Я поклонился с насмешливой улыбкой, которую не в силах был подавить. Доутон притворился, что не заметил ее.
— Идемте, милорд, — сказал я, — нам нельзя терять ни минуты. Завтра вечером я встречусь с вами, по-видимому, в клубе Брукса и сообщу вам, что мне удалось сделать.
Лорд Доутон горячо пожал мне руку и проводил до двери.
«Он — самый лучший премьер, которого мы можем иметь, — сказал я себе, — но он ошибается, если думает, что Генри Пелэм согласится играть роль шакала у льва. Он скоро увидит, что я оставлю себе то, за чем, по его мнению, гоняюсь ради него».
Идя по Пел-Мел,[645]
я вспомнил о Гленвиле, зашел к нему и застал его дома. Он сидел в задумчивой позе, прислонясь щекой к руке, перед ним лежало раскрытое письмо.— Читай, — сказал он мне, указывая на письмо.
Я прочел. В этом письме доверенное лицо герцога N. сообщало Гленвилу, что он прошел в парламент от местечка, принадлежащего одному из членов оппозиции.
— Новая игрушка, Пелэм, — сказал Гленвил с улыбкой, — но еще немного, и все они сломаются — трещотка будет последней.
— Милый мой, дорогой Гленвил, — сказал я с искренним огорчением, — не говори этого; у тебя все впереди.
— Да, — прервал меня Гленвил, — ты прав; все, что мне дорого, — в могиле. Неужели ты воображаешь, что меня тешит хоть какой-нибудь из тех даров, которыми меня осыпала судьба? Что хоть одно чувство еще живет во мне, и я способен ощутить хоть одну из тех бесчисленных радостей, которыми наслаждаются другие люди? Видел ли ты меня счастливым хотя бы одно мгновение? Я живу словно на голой, бесплодной, безводной скале, отрешенный от людей, вне дружеского общения с ними. Когда мы встретились в Париже, у меня еще была цель, ради которой я жил; я достиг ее, жить дольше для меня нет смысла. Небо милосердно: еще немного, и этот лихорадочно мятущийся, тревожный дух успокоится.
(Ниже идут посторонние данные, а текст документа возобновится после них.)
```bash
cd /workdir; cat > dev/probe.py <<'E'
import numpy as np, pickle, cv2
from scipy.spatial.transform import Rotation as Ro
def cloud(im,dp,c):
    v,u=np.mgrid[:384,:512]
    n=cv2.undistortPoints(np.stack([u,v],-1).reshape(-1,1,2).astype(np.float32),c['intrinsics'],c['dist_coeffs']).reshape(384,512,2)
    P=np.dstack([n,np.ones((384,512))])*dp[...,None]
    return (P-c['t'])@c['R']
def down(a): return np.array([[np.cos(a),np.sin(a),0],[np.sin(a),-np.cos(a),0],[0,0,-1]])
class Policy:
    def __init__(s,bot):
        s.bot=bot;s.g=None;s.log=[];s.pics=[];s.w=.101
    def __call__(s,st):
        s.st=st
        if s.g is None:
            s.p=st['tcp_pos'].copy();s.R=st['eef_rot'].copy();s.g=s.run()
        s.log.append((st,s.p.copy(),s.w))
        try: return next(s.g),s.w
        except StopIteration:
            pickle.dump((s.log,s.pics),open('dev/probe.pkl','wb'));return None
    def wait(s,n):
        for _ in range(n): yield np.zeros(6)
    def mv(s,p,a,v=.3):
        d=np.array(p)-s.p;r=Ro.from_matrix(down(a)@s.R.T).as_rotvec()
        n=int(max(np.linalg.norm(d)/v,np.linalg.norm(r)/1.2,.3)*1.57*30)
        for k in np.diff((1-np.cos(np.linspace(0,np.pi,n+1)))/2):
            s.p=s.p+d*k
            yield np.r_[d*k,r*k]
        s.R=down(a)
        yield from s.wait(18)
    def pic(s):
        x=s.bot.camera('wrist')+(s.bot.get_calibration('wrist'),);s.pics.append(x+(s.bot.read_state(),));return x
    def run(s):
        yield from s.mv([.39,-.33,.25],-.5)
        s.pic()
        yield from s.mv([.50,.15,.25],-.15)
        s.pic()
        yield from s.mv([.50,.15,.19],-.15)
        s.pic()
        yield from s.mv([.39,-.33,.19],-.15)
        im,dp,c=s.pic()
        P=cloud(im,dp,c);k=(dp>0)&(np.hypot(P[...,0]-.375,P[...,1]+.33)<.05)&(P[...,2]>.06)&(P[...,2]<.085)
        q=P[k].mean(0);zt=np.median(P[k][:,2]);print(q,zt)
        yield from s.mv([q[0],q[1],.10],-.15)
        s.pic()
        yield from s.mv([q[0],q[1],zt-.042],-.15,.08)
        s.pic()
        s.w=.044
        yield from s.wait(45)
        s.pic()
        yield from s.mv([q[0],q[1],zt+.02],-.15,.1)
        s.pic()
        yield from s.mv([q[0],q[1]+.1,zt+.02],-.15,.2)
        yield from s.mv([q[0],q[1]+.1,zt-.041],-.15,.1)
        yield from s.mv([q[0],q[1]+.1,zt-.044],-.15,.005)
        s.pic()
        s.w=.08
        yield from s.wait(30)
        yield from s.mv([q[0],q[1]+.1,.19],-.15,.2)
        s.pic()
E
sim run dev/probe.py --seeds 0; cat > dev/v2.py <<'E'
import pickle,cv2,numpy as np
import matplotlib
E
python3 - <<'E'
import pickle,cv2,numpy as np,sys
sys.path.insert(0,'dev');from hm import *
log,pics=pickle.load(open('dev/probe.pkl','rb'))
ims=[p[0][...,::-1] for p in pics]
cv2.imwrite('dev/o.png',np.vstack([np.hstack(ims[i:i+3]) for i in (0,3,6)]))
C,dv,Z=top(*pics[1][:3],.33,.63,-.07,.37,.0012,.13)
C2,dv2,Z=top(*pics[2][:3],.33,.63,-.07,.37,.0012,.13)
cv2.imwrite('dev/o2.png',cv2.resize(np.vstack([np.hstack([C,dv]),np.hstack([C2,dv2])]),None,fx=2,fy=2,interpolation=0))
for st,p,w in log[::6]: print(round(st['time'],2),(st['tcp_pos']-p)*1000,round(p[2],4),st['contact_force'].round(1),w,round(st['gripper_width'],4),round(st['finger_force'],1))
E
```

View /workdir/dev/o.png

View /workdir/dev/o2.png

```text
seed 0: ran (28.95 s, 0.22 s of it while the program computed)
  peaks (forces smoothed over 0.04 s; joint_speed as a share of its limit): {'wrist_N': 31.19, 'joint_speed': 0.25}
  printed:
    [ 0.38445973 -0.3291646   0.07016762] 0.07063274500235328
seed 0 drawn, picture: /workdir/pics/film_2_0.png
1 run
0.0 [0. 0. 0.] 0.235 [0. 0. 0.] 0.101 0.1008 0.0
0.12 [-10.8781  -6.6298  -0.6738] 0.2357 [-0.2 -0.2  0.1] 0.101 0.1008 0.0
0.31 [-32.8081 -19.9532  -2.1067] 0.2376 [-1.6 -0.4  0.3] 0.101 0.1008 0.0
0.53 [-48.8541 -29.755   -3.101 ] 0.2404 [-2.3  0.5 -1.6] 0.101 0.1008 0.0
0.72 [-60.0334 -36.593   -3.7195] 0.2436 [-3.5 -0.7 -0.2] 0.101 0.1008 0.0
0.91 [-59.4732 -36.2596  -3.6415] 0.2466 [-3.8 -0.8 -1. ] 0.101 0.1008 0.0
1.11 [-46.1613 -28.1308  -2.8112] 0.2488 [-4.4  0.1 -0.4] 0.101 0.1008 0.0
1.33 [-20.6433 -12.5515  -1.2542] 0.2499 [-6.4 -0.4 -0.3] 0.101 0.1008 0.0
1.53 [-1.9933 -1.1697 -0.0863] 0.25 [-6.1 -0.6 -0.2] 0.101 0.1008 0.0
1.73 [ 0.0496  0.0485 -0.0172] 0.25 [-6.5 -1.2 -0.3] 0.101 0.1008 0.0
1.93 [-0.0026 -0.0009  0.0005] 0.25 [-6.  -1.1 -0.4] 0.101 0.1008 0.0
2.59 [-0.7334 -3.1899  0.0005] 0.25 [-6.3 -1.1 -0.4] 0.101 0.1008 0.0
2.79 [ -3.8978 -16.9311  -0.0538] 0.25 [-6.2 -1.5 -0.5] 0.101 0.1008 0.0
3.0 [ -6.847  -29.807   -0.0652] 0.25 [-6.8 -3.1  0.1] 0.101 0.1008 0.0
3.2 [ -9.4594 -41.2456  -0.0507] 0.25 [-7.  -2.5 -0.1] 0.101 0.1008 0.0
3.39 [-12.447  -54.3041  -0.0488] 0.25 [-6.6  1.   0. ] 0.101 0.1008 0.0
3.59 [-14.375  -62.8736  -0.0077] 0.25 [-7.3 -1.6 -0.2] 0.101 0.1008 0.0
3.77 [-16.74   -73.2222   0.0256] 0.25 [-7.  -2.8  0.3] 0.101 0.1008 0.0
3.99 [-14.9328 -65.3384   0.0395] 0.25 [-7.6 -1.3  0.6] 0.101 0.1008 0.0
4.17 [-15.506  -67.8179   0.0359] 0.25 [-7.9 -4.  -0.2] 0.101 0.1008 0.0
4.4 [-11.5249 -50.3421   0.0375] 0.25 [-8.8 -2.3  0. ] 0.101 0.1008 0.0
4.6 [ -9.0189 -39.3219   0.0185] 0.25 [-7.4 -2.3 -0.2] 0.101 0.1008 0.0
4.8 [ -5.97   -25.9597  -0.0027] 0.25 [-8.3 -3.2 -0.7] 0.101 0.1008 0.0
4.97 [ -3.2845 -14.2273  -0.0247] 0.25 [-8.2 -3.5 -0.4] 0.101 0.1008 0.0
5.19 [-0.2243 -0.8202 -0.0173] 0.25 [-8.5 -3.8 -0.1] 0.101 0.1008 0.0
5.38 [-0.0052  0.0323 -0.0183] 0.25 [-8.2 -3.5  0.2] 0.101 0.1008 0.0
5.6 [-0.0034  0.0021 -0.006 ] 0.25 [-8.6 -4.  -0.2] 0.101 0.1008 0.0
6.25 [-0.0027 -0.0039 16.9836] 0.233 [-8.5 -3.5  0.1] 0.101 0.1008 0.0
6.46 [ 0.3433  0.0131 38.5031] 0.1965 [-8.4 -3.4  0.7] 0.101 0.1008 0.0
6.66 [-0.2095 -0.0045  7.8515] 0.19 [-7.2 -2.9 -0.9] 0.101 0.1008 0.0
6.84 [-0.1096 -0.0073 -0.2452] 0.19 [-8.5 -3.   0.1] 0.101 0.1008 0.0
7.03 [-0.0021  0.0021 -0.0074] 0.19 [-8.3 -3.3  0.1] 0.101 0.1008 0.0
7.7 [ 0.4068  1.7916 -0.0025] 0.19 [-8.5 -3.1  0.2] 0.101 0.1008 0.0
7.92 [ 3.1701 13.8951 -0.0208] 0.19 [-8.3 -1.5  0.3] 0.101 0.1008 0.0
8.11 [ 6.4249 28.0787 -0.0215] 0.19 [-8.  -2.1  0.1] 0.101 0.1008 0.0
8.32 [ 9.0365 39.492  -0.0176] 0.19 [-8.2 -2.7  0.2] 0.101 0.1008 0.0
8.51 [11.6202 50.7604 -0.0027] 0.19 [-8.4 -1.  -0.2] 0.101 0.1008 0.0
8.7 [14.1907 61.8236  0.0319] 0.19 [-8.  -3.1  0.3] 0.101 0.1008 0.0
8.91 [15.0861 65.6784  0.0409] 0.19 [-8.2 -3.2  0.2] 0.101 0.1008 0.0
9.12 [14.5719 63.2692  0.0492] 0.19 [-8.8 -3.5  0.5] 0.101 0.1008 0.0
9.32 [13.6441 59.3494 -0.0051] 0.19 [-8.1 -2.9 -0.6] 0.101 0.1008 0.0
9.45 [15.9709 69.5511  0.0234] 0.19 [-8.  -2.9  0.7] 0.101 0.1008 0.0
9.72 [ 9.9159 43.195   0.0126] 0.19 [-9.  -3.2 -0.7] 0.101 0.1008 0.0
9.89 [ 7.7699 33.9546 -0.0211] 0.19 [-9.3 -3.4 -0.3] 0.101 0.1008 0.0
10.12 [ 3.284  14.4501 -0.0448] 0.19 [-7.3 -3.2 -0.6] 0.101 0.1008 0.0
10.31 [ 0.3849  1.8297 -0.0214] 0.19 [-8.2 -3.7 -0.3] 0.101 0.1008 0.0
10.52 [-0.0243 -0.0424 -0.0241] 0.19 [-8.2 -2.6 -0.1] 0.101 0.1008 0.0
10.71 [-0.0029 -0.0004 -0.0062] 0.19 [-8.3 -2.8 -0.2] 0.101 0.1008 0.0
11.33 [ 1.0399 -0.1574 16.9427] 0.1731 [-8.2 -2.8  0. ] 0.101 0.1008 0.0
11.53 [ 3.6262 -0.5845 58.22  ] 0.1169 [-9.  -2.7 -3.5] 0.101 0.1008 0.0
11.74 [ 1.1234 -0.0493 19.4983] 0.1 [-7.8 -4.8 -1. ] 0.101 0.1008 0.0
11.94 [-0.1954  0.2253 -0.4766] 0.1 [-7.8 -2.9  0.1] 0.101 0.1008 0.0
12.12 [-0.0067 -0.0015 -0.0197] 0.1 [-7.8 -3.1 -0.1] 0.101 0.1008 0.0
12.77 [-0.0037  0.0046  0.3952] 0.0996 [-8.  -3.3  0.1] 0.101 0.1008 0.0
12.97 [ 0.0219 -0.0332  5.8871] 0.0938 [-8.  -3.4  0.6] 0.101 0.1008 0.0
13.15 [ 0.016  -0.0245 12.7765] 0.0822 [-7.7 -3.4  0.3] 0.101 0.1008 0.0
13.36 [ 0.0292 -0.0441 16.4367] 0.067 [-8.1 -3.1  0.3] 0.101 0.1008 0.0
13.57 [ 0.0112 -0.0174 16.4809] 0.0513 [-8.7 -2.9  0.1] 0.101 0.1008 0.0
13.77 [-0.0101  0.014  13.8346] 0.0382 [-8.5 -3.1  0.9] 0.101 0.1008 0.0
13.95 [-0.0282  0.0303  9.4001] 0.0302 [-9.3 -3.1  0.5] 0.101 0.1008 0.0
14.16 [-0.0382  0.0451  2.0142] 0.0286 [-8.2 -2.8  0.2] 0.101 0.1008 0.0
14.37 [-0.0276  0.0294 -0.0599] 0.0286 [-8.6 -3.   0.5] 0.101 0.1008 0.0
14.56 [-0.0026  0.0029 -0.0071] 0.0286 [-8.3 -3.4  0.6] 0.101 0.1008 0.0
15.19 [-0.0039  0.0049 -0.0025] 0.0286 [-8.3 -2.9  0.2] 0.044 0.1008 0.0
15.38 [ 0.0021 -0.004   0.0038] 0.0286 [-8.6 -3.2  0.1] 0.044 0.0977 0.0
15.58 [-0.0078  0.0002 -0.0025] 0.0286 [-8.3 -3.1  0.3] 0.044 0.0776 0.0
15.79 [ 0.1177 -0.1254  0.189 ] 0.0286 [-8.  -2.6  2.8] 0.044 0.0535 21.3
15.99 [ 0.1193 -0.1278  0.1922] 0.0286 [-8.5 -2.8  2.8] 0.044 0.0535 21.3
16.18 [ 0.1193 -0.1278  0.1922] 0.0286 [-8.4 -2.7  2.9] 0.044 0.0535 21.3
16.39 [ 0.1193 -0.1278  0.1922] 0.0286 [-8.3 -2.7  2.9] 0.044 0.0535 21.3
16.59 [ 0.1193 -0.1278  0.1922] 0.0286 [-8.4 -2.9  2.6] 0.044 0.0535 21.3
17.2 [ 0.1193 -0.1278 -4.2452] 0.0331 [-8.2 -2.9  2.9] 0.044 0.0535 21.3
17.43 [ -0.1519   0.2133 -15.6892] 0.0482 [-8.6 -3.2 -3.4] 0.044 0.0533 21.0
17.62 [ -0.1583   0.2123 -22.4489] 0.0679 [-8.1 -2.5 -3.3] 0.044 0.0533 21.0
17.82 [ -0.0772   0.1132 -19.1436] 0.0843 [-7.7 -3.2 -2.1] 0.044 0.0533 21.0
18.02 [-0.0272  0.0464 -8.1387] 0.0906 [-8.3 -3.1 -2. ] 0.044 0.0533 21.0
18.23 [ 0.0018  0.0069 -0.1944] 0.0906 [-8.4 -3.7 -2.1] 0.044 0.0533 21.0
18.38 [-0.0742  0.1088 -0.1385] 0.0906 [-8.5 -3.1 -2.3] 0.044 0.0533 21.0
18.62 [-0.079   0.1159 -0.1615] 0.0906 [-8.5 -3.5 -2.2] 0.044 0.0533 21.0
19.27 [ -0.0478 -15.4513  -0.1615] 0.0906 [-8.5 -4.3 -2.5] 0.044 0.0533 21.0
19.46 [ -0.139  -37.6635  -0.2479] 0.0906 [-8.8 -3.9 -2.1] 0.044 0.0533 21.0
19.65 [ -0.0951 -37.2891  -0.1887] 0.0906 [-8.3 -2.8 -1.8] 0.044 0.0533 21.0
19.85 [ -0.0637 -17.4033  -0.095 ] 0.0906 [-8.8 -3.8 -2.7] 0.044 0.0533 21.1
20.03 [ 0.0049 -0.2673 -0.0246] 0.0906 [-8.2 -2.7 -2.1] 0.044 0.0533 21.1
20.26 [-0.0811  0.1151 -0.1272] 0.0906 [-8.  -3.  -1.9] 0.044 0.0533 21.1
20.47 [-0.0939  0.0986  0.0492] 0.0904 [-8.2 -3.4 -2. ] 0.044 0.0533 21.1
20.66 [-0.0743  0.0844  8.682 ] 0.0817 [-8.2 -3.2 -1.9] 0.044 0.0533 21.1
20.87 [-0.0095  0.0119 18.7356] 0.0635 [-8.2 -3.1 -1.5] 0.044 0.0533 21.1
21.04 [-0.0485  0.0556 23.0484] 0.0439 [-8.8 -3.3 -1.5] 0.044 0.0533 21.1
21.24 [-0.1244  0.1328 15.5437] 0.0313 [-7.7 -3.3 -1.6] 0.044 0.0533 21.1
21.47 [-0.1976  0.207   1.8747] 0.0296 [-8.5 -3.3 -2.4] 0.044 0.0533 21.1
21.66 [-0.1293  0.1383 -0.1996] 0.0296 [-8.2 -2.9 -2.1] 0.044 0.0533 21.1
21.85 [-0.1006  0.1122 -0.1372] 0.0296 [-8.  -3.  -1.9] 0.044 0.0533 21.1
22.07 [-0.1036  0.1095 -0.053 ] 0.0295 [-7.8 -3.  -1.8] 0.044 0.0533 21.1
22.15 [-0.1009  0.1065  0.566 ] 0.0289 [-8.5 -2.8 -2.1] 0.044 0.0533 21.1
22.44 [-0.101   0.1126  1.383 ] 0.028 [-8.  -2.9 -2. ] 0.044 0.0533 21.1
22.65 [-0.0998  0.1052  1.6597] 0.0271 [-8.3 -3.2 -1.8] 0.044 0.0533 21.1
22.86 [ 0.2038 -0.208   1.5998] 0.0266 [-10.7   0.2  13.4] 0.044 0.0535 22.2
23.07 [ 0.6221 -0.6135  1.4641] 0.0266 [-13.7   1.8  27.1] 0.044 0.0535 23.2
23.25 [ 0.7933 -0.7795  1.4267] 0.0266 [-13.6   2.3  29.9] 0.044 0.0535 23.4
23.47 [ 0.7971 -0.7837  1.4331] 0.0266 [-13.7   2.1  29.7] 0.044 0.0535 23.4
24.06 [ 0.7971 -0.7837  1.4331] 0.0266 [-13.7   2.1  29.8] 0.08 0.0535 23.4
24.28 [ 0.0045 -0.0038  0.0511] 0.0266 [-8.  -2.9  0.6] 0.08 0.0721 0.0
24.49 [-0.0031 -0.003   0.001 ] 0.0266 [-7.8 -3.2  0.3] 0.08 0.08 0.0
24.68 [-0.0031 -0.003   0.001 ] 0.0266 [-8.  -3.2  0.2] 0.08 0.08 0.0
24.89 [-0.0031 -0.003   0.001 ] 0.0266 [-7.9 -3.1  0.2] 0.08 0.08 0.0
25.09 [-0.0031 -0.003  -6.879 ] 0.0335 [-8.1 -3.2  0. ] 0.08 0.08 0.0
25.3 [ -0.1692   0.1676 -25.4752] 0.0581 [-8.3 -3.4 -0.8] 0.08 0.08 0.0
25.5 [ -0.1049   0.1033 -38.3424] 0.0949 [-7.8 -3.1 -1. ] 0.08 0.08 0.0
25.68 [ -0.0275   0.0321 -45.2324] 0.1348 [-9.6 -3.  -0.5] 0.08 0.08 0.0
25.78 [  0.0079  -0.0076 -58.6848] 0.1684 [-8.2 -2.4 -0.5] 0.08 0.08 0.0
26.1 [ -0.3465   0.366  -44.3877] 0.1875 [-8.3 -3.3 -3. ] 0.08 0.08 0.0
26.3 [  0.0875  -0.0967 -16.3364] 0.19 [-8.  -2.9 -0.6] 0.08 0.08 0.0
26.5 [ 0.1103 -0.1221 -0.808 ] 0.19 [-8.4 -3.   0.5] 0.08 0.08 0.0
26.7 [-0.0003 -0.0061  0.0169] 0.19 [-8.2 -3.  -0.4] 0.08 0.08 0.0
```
Я взял его руку и крепко пожал ее.
— Притронься, — молвил он, — к этой сухой, раскаленной коже. Сосчитай пульс — биение его меняется каждую секунду, и ты либо перестанешь жалеть меня, либо не будешь дольше убеждать меня жить. Уже много месяцев подряд меня день и ночь сжигает изнурительная, гибельная лихорадка; она пожирает мозг, сердце, тело; огонь действует быстро — горючего почти не осталось.
Он оборвал свою речь; некоторое время мы оба молчали. Неровное биение пульса встревожило меня, звучавшая в его словах безнадежность привела в ужас. Я стал упрашивать его обратиться к врачам.